The relative neighborhood graph of a set P of points in the plane is defined as follows: Two points p and q are connected by an edge of the relative neighborhood graph if and only if

$d(p, q) \leq \underset{r \in P, r \neq p, q }{min} max(d(p, r), d(q, r)).$
1. Given two points p and q, let lune(p,q) be the moon-shaped region p q lune(p,q) formed as the intersection of the two circles around p and q whose radius is d(p,q). Prove that p and q are connected in the relative neighborhood graph if and only if lune(p,q) does not contain any point of P in its interior.
2. Prove that DG(P) contains the relative neighborhood graph of P.
3. Design an algorithm to compute the relative neighborhood graph of a given point set.

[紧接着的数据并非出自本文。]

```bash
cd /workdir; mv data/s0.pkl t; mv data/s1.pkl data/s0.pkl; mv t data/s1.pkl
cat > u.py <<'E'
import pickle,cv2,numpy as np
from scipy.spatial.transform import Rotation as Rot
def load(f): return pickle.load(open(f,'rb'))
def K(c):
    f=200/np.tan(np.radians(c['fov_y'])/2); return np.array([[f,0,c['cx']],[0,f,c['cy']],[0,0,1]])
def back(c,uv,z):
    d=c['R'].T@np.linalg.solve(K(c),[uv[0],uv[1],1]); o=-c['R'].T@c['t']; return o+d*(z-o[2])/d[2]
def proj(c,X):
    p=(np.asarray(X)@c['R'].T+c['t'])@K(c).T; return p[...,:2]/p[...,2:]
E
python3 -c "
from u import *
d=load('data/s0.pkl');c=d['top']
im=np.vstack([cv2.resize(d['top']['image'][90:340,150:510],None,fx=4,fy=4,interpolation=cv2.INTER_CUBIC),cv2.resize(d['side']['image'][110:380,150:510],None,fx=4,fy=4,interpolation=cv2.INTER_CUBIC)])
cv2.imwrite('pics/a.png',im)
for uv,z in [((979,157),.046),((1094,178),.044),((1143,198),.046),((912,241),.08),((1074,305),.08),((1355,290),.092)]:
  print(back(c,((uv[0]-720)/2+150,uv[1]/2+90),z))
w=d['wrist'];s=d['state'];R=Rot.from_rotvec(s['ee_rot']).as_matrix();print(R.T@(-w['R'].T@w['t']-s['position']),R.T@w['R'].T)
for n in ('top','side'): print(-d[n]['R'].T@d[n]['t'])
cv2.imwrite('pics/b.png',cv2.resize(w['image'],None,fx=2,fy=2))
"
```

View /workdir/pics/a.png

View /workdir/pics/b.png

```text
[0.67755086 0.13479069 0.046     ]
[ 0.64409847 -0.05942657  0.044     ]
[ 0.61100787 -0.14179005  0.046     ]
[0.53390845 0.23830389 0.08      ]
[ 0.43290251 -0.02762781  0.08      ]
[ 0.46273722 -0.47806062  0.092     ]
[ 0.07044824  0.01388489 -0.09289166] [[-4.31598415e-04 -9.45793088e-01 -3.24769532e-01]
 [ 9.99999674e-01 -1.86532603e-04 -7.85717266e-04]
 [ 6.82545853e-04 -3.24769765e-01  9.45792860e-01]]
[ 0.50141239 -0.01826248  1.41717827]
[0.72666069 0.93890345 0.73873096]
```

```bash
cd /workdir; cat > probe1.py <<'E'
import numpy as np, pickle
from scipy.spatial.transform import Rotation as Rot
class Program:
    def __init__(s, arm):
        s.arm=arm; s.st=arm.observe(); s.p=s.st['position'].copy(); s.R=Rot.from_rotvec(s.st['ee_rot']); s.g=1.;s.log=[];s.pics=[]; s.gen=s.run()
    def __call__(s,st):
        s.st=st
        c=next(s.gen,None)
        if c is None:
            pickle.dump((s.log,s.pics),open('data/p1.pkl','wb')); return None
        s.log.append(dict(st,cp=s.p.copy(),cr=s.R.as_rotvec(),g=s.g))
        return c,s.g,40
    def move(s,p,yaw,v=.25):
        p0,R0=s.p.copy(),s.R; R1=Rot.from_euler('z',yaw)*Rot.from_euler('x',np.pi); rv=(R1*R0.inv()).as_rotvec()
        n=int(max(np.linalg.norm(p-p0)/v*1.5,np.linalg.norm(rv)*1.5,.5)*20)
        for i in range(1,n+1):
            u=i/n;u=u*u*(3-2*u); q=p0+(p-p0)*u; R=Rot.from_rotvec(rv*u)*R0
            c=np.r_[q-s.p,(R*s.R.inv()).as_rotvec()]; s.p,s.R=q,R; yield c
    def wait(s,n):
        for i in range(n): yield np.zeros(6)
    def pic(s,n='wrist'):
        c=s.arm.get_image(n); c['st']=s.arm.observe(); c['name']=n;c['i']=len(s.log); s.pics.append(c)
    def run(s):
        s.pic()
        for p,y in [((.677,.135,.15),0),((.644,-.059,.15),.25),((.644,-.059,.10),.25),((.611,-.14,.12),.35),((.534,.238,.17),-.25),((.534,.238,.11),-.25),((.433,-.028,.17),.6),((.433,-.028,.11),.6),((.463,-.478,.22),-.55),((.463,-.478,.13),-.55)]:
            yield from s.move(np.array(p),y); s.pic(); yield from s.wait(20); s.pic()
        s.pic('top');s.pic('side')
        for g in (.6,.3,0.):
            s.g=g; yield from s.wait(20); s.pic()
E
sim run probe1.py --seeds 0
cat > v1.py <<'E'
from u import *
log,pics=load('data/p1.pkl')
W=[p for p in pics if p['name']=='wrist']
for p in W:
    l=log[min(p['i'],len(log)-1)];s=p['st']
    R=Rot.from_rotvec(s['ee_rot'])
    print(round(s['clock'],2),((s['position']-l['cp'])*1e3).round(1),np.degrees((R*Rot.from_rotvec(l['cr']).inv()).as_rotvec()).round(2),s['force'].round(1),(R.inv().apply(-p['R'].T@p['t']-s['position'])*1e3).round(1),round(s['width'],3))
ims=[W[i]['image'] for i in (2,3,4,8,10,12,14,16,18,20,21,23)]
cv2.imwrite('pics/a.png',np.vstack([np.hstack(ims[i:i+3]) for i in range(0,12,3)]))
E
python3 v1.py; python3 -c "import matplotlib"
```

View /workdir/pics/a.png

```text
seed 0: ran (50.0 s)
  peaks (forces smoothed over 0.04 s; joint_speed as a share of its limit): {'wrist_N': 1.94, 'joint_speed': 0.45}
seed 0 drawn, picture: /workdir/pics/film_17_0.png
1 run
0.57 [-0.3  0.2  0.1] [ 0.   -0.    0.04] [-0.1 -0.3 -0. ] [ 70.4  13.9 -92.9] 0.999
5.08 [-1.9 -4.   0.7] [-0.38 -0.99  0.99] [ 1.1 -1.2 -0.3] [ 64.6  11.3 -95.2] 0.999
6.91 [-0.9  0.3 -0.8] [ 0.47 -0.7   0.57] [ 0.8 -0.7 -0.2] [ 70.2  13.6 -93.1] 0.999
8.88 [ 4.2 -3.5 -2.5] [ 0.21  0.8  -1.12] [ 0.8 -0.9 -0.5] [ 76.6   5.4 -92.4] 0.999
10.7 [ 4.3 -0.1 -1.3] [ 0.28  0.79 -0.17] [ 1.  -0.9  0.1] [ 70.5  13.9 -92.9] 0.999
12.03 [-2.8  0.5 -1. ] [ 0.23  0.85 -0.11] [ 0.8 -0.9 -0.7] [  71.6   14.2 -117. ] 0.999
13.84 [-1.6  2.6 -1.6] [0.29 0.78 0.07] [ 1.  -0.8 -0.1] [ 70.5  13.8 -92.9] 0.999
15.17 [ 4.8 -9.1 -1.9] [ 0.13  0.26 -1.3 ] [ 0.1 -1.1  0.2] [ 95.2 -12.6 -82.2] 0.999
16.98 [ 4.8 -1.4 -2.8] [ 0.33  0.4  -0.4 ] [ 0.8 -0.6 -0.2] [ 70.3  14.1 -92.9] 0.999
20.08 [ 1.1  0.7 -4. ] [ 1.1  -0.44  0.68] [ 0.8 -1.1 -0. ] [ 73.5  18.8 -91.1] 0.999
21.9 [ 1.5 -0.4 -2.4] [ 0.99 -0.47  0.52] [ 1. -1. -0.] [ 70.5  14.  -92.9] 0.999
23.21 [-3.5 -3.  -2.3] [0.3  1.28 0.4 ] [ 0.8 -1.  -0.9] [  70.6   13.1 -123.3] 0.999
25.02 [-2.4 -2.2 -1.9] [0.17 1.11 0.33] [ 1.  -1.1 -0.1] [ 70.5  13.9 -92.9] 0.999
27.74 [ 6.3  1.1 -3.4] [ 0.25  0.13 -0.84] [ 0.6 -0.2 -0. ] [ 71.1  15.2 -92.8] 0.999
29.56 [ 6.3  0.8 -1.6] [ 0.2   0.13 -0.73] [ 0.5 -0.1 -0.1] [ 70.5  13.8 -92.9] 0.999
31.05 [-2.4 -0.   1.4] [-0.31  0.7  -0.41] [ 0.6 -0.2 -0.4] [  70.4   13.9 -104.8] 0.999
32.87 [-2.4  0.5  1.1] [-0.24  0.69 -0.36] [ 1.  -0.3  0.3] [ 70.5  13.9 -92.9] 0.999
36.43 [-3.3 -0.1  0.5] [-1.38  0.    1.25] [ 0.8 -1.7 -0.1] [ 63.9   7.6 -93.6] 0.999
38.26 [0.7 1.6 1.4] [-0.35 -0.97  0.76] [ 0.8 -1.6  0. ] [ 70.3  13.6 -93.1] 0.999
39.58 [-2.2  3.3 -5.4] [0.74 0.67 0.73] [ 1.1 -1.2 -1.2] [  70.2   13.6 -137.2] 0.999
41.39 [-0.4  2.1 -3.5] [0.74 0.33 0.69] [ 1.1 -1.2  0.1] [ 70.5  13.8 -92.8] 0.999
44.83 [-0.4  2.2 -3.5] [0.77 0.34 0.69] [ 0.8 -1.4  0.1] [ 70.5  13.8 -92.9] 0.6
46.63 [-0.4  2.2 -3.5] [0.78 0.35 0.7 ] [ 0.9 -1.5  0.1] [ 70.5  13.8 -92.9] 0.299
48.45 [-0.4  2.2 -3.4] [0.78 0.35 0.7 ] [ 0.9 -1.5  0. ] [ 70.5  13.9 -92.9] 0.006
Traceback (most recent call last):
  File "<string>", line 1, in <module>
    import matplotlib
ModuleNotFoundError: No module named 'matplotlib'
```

1. 若 p, q 之間沒有邊，則 $$\exists r : d(p, q) > \underset{r \in P, r \neq p, q }{min} max(d(p, r), d(q, r)) \\ \exists r : d(p, q) > d(p, r) \text{ and } d(p, q) > d(q, r)$$ AND 就是做交集操作，不知道該怎麼寫才好。
2. 與 9.14 依樣畫葫蘆，只是$lune(p, q) \subseteq C(p, q)$，則更暗示$\text{ if }e_{p_{i}, p_{j}} \in G \text{ , then } e_{p_{i}, p_{j}} \in Gabriel$
3. 速度是$O(n^{2})$，沒辦法單純看鄰居進行檢查。拿每一條邊進行 O(n) 窮舉。不過在分散式計算，整體是 O(n)。